Aude is a proactive, collaborative and resourceful professional with 12 years of experience with non-profit organizations, funding agencies, UN organizations and NGOs internationally and nationally. She has extensive experience in managing and optimizing human and financial resources for complex programs. She is passionate about making a positive impact and happy to support Philea's mission, purpose and values. She holds a doctorate in human sciences and is certified as a professional coach by the International Coaching Federation.
Dominique managed a hospital in the Amazon in 1983 and joined the CCFD in 1984 to head its Africa department. He then worked for 9 years for RAFAD and in 2001 joined SIDI, a French pioneer in international microfinance, which he directed from 2015 to 2022. He is a director of numerous companies including Centenary Group Uganda and Centenary Bank Malawi, Fair Trade Lebanon in Lebanon, ProEmpresa in Peru, ACAD Finance and DAMAN in Palestine, UBTEC in Burkina Faso, CIF in West Africa SEFEA and FEBEA in Europe. Economist specialized in financing local development.
Deogratias was born in a peasant family and learned the meaning of the word “poverty” at a very young age. With the upheavals that the Great Lakes region would experience, he went into exile first in the DRC then in Cameroon. Returning to Burundi in 2004, shocked by poverty, he decided to found ADISCO (Support for Integral Development and Solidarity on the Hills) which is dedicated to self-promotion, mutual health insurance, strengthening civil society, support for entrepreneurship, integrated farms and alternative sectors. He is an agricultural engineer by training.

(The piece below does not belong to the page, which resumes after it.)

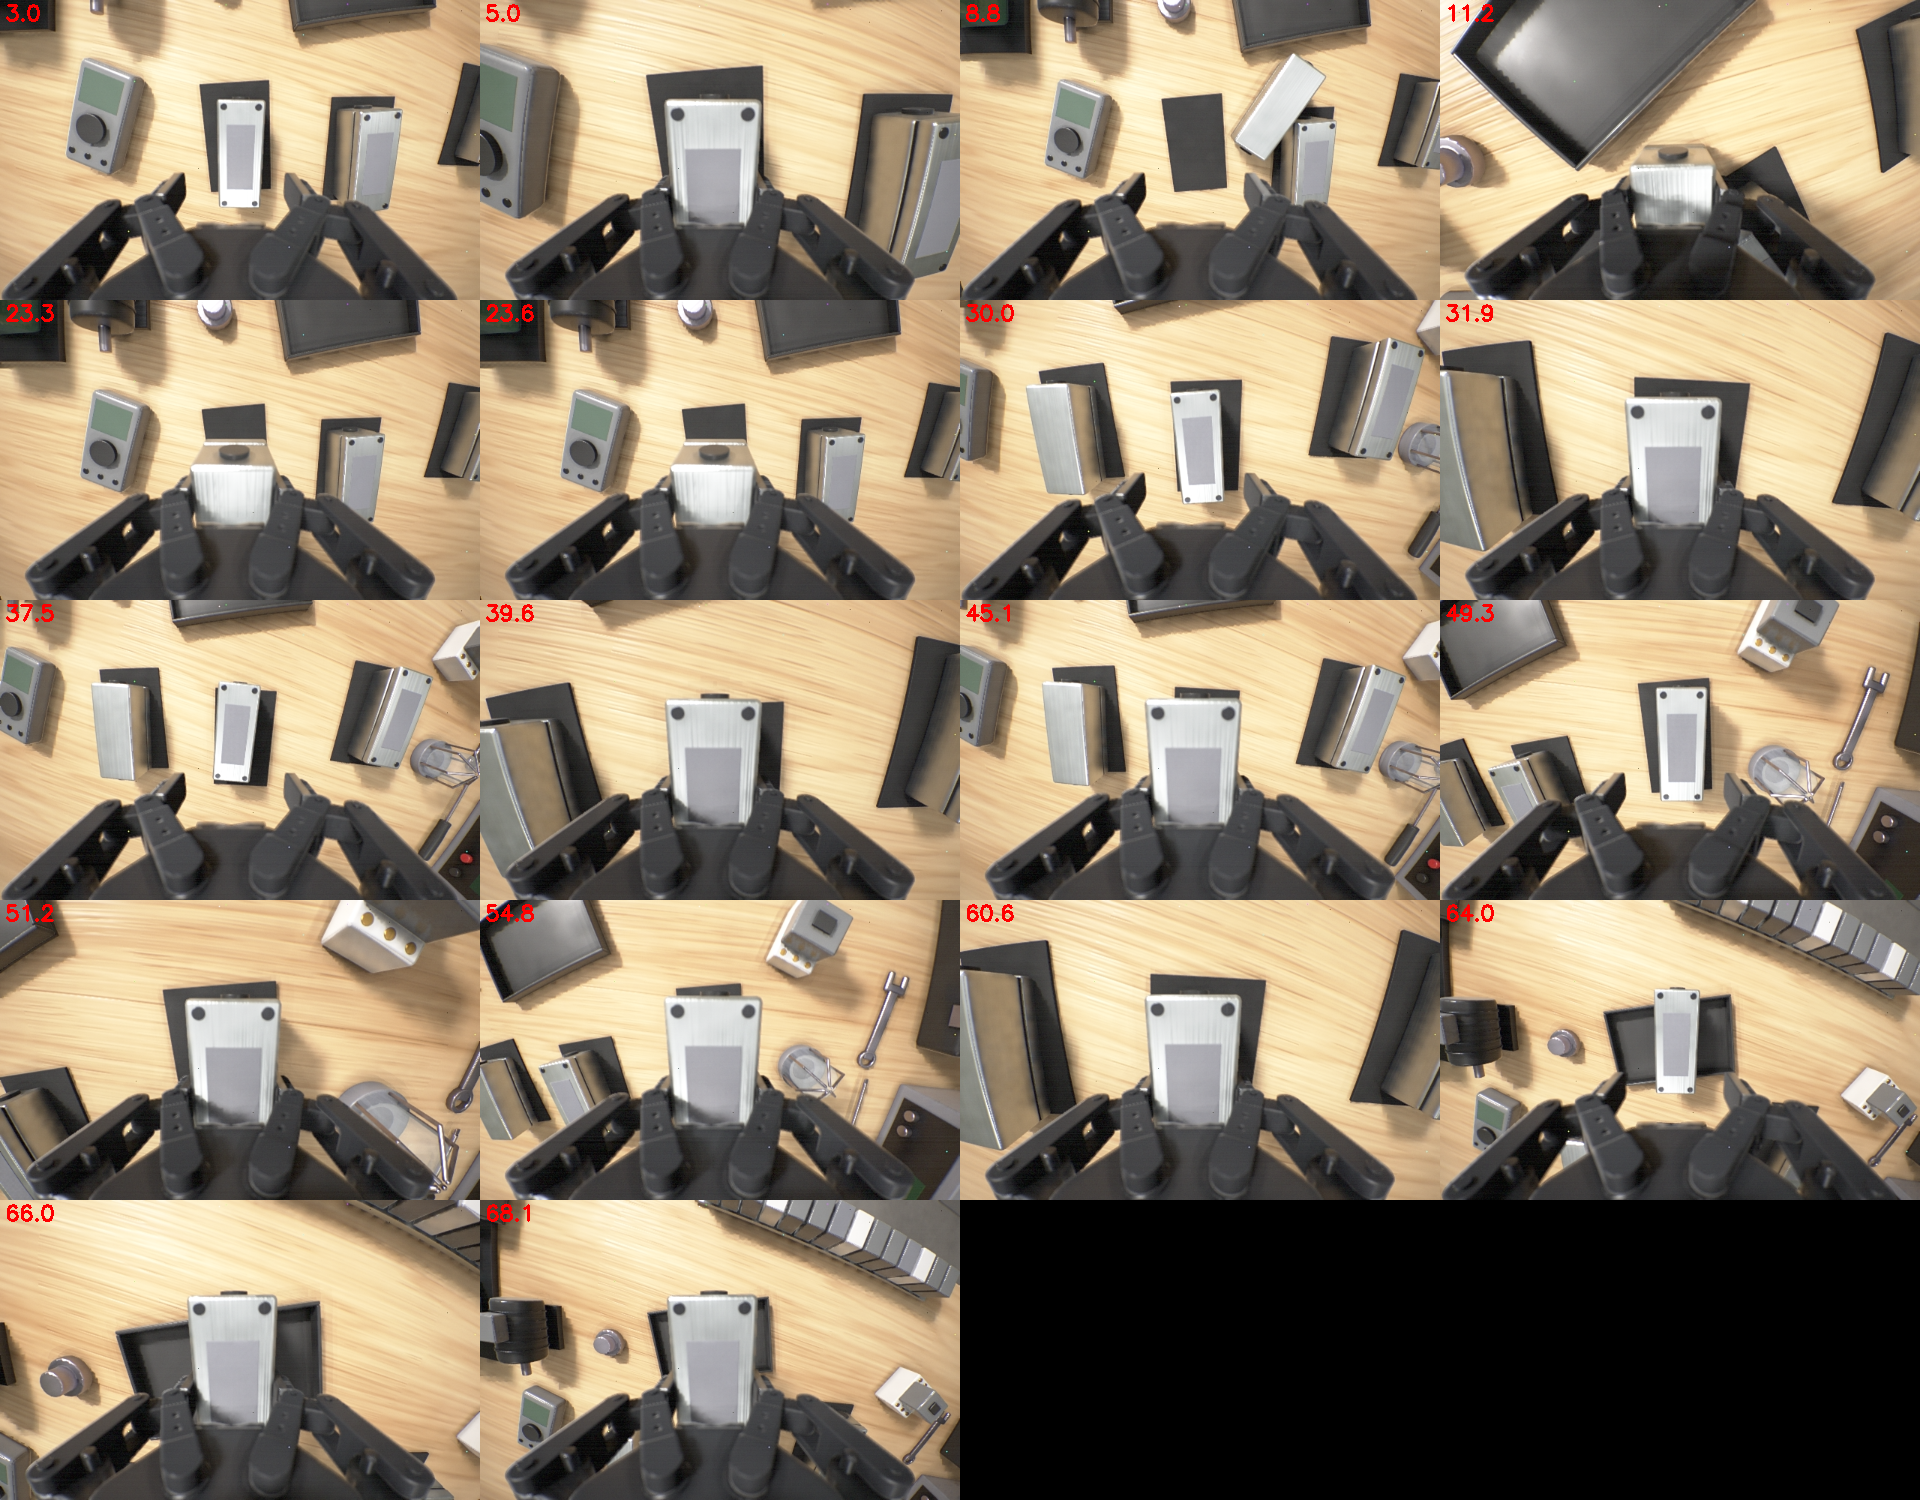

Jean-Luc began his career in 1985 in Burkina Faso with the FAO. Subsequently, he joined the SDC where he carried out numerous functions in the field in Burkina, Mali, Benin and the DRC. He was appointed Ambassador of Switzerland to Haiti in 2014. He has a large network of Swiss and international contacts and knows how to demonstrate innovation in sectoral programs such as decentralized governance, health, non-formal education, rural and urban, culture. He graduated from the Faculty of Agronomy at the Polytechnic School of Zurich.

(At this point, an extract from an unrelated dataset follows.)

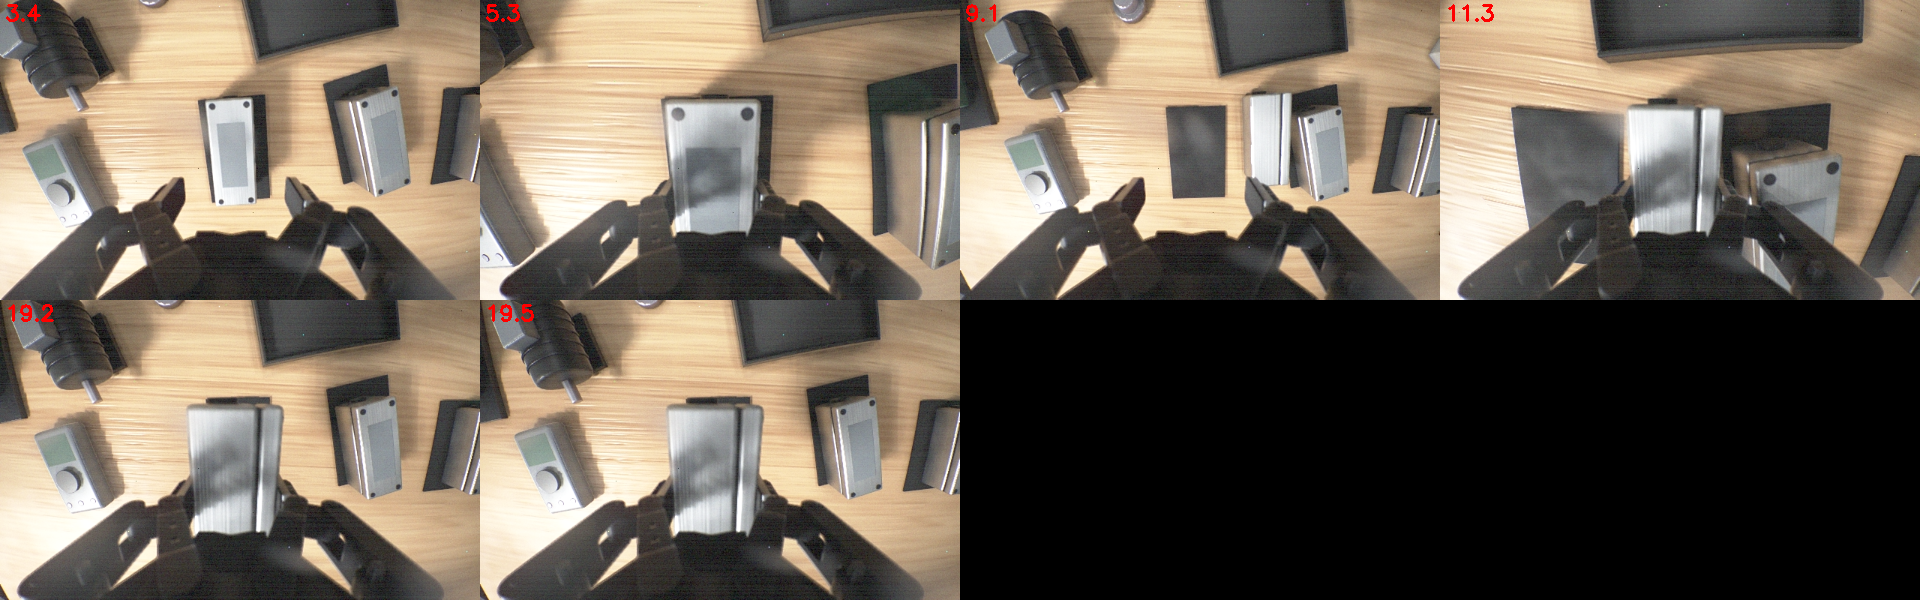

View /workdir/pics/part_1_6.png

Sergio has 30 years of professional experience in the banking sector specializing in microfinance and the cooperative agro-export sector. He has worked with Philea since 2004, as a local correspondent in Peru and, since 2023, he has worked as director at Banco VisionFund in Ecuador and World Vision in Peru. Consultative and executive experience in microfinance entities, at national and international levels; and the cooperative sector of agro-export of organic products. Industrial engineer, business administrator; and master's degree in banking and finance.
Alain has been working with Philea for 18 years and took over its management in 2012. From Geneva, he coordinates activities in the field and relations with local correspondents and members. He also manages the administrative and financial part of the cooperative. He holds a degree in Economic and Social History.

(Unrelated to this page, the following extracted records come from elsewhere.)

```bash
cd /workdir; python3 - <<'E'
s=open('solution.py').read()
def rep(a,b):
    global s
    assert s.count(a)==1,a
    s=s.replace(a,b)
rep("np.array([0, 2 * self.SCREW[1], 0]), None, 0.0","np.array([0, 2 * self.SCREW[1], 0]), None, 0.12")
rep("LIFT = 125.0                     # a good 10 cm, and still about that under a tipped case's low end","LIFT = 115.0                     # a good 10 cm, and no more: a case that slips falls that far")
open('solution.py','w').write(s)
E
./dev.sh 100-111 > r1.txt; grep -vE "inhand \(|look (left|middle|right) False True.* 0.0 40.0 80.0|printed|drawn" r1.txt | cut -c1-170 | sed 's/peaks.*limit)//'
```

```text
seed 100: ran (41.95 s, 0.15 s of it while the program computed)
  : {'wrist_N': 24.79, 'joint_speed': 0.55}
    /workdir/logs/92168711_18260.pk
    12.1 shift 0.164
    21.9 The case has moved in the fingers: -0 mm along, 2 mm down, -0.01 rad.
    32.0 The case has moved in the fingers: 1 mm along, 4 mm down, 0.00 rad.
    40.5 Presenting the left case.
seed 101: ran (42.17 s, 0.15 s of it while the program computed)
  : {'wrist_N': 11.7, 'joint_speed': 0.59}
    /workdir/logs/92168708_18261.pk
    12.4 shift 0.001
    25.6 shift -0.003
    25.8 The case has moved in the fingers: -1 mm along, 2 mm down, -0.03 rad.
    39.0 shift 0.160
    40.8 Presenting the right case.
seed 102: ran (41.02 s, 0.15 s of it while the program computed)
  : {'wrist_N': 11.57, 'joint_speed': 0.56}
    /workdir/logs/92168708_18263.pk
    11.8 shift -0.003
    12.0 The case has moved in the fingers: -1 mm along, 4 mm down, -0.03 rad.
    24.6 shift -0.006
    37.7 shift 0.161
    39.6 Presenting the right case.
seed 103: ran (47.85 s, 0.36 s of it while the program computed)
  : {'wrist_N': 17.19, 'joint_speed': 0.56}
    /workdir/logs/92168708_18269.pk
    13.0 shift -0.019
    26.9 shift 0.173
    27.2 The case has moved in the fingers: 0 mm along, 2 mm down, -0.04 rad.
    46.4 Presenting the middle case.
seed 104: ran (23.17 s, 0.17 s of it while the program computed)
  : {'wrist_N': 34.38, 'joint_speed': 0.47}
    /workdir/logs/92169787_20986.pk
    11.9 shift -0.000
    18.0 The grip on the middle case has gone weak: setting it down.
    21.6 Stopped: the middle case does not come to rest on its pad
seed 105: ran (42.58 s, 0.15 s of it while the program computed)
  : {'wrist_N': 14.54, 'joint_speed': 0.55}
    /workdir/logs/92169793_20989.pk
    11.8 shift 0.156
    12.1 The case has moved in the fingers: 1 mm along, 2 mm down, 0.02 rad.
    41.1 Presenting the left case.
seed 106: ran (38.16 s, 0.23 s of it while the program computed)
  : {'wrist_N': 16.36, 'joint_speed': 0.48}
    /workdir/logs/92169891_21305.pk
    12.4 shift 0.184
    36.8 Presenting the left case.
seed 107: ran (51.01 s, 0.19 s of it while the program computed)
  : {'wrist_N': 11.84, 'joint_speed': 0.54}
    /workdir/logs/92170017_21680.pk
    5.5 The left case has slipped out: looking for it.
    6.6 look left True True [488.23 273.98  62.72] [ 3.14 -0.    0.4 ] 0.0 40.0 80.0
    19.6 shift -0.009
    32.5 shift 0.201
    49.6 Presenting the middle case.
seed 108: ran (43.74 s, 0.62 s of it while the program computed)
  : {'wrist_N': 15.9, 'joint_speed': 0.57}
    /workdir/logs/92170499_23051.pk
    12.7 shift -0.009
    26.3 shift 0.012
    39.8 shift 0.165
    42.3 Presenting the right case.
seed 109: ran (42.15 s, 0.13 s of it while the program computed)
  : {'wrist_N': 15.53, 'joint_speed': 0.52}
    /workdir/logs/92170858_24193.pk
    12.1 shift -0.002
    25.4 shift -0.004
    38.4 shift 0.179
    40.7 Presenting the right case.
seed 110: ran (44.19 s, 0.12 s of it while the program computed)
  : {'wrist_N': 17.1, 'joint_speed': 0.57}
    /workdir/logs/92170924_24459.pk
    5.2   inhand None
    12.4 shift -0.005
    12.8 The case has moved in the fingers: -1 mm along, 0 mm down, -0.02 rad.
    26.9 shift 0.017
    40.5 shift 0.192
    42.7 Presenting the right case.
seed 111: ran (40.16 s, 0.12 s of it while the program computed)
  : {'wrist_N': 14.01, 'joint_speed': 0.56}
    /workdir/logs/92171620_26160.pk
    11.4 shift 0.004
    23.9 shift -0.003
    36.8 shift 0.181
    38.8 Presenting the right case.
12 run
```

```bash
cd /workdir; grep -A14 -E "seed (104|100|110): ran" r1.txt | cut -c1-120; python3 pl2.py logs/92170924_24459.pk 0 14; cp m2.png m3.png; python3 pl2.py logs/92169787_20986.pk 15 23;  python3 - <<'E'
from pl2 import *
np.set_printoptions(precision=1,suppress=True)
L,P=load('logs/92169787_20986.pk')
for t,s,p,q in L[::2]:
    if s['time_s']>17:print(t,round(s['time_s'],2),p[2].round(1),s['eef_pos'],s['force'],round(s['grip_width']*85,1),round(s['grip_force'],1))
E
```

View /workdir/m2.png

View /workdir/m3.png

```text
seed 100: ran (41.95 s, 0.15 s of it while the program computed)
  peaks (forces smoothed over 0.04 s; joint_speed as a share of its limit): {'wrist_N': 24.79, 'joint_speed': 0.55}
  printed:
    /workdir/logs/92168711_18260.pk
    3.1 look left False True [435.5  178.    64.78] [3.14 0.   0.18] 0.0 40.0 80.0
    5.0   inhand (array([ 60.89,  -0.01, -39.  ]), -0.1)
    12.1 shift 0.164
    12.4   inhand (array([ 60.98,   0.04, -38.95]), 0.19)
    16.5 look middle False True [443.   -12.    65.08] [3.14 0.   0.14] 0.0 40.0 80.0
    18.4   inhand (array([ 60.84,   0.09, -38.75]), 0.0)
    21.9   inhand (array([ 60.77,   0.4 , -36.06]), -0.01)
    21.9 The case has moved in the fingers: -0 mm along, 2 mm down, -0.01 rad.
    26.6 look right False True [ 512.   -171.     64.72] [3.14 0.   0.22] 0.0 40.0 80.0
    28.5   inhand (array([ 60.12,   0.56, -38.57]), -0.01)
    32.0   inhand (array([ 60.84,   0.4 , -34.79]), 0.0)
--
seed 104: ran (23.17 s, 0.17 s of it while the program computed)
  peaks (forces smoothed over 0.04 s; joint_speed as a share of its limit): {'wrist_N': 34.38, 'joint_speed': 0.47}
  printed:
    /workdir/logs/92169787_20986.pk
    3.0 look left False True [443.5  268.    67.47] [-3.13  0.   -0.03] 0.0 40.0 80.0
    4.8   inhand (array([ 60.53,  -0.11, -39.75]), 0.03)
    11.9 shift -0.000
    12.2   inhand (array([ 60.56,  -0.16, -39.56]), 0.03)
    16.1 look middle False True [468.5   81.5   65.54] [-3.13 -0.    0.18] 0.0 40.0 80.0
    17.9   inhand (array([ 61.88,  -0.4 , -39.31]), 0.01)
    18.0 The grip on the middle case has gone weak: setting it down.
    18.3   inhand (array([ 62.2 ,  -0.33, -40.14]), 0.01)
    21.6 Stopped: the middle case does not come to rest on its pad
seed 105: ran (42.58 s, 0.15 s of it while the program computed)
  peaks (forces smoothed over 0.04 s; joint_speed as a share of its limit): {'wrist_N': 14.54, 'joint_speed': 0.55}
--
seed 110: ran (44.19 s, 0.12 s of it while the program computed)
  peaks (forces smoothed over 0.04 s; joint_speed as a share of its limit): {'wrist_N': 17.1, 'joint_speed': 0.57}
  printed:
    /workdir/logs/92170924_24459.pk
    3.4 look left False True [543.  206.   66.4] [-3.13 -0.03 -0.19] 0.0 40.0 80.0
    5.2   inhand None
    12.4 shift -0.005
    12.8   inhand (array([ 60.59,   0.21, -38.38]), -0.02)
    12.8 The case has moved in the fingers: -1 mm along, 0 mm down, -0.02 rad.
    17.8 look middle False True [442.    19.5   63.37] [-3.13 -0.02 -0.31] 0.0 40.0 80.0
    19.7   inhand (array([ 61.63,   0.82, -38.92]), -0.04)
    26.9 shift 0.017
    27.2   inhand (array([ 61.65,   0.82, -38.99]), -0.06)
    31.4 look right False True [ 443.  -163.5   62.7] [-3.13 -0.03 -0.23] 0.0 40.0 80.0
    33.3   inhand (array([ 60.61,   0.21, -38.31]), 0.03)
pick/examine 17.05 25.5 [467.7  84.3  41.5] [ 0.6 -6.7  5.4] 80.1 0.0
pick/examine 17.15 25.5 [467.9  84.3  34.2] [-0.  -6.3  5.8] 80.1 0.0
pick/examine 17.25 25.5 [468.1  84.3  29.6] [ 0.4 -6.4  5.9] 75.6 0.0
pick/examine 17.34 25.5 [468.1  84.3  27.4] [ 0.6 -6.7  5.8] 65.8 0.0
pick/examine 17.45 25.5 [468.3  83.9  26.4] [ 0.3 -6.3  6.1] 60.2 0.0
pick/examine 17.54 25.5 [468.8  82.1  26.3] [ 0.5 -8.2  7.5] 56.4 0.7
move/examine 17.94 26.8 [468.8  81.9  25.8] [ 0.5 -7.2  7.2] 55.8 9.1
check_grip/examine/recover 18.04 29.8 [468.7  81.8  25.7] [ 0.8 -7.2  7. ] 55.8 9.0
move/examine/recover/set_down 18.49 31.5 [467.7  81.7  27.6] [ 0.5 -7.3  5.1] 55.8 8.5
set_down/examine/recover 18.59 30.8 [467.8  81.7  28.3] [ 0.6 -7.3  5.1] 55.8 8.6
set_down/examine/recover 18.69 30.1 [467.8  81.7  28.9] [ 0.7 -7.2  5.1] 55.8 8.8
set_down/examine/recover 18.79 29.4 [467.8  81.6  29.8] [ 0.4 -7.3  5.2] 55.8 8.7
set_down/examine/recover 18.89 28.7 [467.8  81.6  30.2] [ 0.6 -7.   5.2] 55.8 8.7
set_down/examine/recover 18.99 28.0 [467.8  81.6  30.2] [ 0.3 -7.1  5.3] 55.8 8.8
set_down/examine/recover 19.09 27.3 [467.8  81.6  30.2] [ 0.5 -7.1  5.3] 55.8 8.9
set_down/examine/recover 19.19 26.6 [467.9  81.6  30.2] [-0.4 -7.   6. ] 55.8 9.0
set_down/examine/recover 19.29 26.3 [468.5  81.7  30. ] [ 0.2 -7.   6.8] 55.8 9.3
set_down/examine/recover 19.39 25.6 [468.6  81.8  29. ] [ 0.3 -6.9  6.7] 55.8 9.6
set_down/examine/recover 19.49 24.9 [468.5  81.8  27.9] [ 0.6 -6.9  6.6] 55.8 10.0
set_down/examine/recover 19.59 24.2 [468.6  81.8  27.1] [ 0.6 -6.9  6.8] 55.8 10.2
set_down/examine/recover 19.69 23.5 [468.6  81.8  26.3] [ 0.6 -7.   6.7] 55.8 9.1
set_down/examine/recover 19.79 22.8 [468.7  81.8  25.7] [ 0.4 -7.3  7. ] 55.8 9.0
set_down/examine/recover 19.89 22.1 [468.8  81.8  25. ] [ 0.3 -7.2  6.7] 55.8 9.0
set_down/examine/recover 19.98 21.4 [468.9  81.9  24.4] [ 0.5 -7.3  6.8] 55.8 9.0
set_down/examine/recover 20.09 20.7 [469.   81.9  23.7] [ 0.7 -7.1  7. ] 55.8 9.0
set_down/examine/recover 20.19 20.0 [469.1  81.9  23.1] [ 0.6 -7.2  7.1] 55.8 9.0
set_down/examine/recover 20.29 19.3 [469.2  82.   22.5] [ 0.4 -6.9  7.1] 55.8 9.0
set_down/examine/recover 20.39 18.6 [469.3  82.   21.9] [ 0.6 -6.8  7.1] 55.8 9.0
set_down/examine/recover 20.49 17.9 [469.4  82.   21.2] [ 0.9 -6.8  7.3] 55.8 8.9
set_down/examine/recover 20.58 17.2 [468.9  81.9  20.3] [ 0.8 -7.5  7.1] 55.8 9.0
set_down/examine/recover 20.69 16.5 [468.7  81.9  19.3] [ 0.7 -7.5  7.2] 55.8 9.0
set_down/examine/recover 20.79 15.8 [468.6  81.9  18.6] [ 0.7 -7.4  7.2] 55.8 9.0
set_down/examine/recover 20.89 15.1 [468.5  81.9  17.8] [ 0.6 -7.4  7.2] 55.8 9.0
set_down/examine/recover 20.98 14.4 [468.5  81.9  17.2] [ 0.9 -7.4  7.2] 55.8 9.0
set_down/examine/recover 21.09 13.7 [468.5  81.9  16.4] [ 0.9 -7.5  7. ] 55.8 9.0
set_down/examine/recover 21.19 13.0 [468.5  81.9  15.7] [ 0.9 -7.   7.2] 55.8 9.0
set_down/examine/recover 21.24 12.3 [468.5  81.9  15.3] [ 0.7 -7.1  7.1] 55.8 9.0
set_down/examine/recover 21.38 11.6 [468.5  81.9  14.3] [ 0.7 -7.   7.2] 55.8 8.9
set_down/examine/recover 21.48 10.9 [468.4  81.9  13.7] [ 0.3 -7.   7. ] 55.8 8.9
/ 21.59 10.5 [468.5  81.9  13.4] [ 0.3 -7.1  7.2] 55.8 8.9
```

Local correspondents are Philea's relays on the ground. Having good knowledge of the field and being on site, they maintain relationships with members and pass on information.
Philea members are legal entities (public bodies, NGOs, etc.) or individuals who hold shares in the cooperative. By saving together, they contribute to the cooperative's mission. Each share costs CHF 200, and entitles the holder to participate in Philea's democratic life.